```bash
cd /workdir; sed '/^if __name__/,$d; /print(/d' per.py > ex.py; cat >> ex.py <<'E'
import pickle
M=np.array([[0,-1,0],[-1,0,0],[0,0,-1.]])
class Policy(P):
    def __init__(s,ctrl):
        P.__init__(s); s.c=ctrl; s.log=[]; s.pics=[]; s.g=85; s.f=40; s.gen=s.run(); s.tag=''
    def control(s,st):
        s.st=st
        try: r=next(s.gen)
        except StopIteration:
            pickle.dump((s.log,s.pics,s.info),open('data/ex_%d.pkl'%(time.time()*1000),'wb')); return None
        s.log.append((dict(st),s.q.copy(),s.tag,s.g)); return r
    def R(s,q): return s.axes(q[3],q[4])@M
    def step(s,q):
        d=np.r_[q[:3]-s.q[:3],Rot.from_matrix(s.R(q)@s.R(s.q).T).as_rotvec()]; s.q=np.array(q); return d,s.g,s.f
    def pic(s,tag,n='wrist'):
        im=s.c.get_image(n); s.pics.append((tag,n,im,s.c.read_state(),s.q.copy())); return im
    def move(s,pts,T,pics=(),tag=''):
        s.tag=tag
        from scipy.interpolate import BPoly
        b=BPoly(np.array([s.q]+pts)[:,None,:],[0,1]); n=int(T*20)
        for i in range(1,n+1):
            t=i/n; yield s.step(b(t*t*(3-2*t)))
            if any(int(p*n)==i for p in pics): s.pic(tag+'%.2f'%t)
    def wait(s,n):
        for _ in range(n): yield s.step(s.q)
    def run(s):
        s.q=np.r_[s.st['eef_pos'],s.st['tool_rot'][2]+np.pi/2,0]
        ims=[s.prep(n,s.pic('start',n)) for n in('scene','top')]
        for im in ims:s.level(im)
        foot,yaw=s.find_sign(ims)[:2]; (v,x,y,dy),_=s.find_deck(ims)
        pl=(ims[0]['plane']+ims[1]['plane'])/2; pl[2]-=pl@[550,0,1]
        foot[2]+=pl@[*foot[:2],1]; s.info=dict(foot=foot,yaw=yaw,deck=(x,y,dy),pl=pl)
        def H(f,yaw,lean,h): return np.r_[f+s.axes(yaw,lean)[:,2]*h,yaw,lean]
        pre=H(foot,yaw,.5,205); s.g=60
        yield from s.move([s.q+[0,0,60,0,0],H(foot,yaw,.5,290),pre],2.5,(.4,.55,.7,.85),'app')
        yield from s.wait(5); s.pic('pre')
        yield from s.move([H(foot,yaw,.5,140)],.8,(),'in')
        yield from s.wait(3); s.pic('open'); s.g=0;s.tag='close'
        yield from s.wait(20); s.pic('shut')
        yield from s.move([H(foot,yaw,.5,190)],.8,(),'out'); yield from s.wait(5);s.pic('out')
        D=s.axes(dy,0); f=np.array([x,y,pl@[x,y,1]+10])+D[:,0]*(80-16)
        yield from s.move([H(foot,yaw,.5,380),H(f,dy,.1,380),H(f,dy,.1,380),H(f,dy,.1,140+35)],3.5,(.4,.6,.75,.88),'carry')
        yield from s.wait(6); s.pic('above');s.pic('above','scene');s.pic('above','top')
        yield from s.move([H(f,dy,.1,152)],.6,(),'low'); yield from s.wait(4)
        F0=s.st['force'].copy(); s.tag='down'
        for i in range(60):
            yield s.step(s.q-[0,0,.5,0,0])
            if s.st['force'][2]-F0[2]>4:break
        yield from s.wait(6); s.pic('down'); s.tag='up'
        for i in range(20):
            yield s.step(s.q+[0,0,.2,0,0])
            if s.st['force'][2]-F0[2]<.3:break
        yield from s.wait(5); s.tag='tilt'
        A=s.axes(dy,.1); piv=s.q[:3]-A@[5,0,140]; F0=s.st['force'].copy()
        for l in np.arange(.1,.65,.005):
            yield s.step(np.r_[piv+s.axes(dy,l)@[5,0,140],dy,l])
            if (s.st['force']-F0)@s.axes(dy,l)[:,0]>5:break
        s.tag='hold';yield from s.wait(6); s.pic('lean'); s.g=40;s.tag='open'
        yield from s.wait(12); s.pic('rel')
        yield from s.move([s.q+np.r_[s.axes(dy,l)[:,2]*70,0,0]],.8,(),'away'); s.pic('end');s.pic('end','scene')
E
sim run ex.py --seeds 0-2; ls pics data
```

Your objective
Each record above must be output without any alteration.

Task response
```bash
cd /workdir; sed '/^if __name__/,$d; /print(/d' per.py > ex.py; cat >> ex.py <<'E'
import pickle
M=np.array([[0,-1,0],[-1,0,0],[0,0,-1.]])
class Policy(P):
    def __init__(s,ctrl):
        P.__init__(s); s.c=ctrl; s.log=[]; s.pics=[]; s.g=85; s.f=40; s.gen=s.run(); s.tag=''
    def control(s,st):
        s.st=st
        try: r=next(s.gen)
        except StopIteration:
            pickle.dump((s.log,s.pics,s.info),open('data/ex_%d.pkl'%(time.time()*1000),'wb')); return None
        s.log.append((dict(st),s.q.copy(),s.tag,s.g)); return r
    def R(s,q): return s.axes(q[3],q[4])@M
    def step(s,q):
        d=np.r_[q[:3]-s.q[:3],Rot.from_matrix(s.R(q)@s.R(s.q).T).as_rotvec()]; s.q=np.array(q); return d,s.g,s.f
    def pic(s,tag,n='wrist'):
        im=s.c.get_image(n); s.pics.append((tag,n,im,s.c.read_state(),s.q.copy())); return im
    def move(s,pts,T,pics=(),tag=''):
        s.tag=tag
        from scipy.interpolate import BPoly
        b=BPoly(np.array([s.q]+pts)[:,None,:],[0,1]); n=int(T*20)
        for i in range(1,n+1):
            t=i/n; yield s.step(b(t*t*(3-2*t)))
            if any(int(p*n)==i for p in pics): s.pic(tag+'%.2f'%t)
    def wait(s,n):
        for _ in range(n): yield s.step(s.q)
    def run(s):
        s.q=np.r_[s.st['eef_pos'],s.st['tool_rot'][2]+np.pi/2,0]
        ims=[s.prep(n,s.pic('start',n)) for n in('scene','top')]
        for im in ims:s.level(im)
        foot,yaw=s.find_sign(ims)[:2]; (v,x,y,dy),_=s.find_deck(ims)
        pl=(ims[0]['plane']+ims[1]['plane'])/2; pl[2]-=pl@[550,0,1]
        foot[2]+=pl@[*foot[:2],1]; s.info=dict(foot=foot,yaw=yaw,deck=(x,y,dy),pl=pl)
        def H(f,yaw,lean,h): return np.r_[f+s.axes(yaw,lean)[:,2]*h,yaw,lean]
        pre=H(foot,yaw,.5,205); s.g=60
        yield from s.move([s.q+[0,0,60,0,0],H(foot,yaw,.5,290),pre],2.5,(.4,.55,.7,.85),'app')
        yield from s.wait(5); s.pic('pre')
        yield from s.move([H(foot,yaw,.5,140)],.8,(),'in')
        yield from s.wait(3); s.pic('open'); s.g=0;s.tag='close'
        yield from s.wait(20); s.pic('shut')
        yield from s.move([H(foot,yaw,.5,190)],.8,(),'out'); yield from s.wait(5);s.pic('out')
        D=s.axes(dy,0); f=np.array([x,y,pl@[x,y,1]+10])+D[:,0]*(80-16)
        yield from s.move([H(foot,yaw,.5,380),H(f,dy,.1,380),H(f,dy,.1,380),H(f,dy,.1,140+35)],3.5,(.4,.6,.75,.88),'carry')
        yield from s.wait(6); s.pic('above');s.pic('above','scene');s.pic('above','top')
        yield from s.move([H(f,dy,.1,152)],.6,(),'low'); yield from s.wait(4)
        F0=s.st['force'].copy(); s.tag='down'
        for i in range(60):
            yield s.step(s.q-[0,0,.5,0,0])
            if s.st['force'][2]-F0[2]>4:break
        yield from s.wait(6); s.pic('down'); s.tag='up'
        for i in range(20):
            yield s.step(s.q+[0,0,.2,0,0])
            if s.st['force'][2]-F0[2]<.3:break
        yield from s.wait(5); s.tag='tilt'
        A=s.axes(dy,.1); piv=s.q[:3]-A@[5,0,140]; F0=s.st['force'].copy()
        for l in np.arange(.1,.65,.005):
            yield s.step(np.r_[piv+s.axes(dy,l)@[5,0,140],dy,l])
            if (s.st['force']-F0)@s.axes(dy,l)[:,0]>5:break
        s.tag='hold';yield from s.wait(6); s.pic('lean'); s.g=40;s.tag='open'
        yield from s.wait(12); s.pic('rel')
        yield from s.move([s.q+np.r_[s.axes(dy,l)[:,2]*70,0,0]],.8,(),'away'); s.pic('end');s.pic('end','scene')
E
sim run ex.py --seeds 0-2; ls pics data
```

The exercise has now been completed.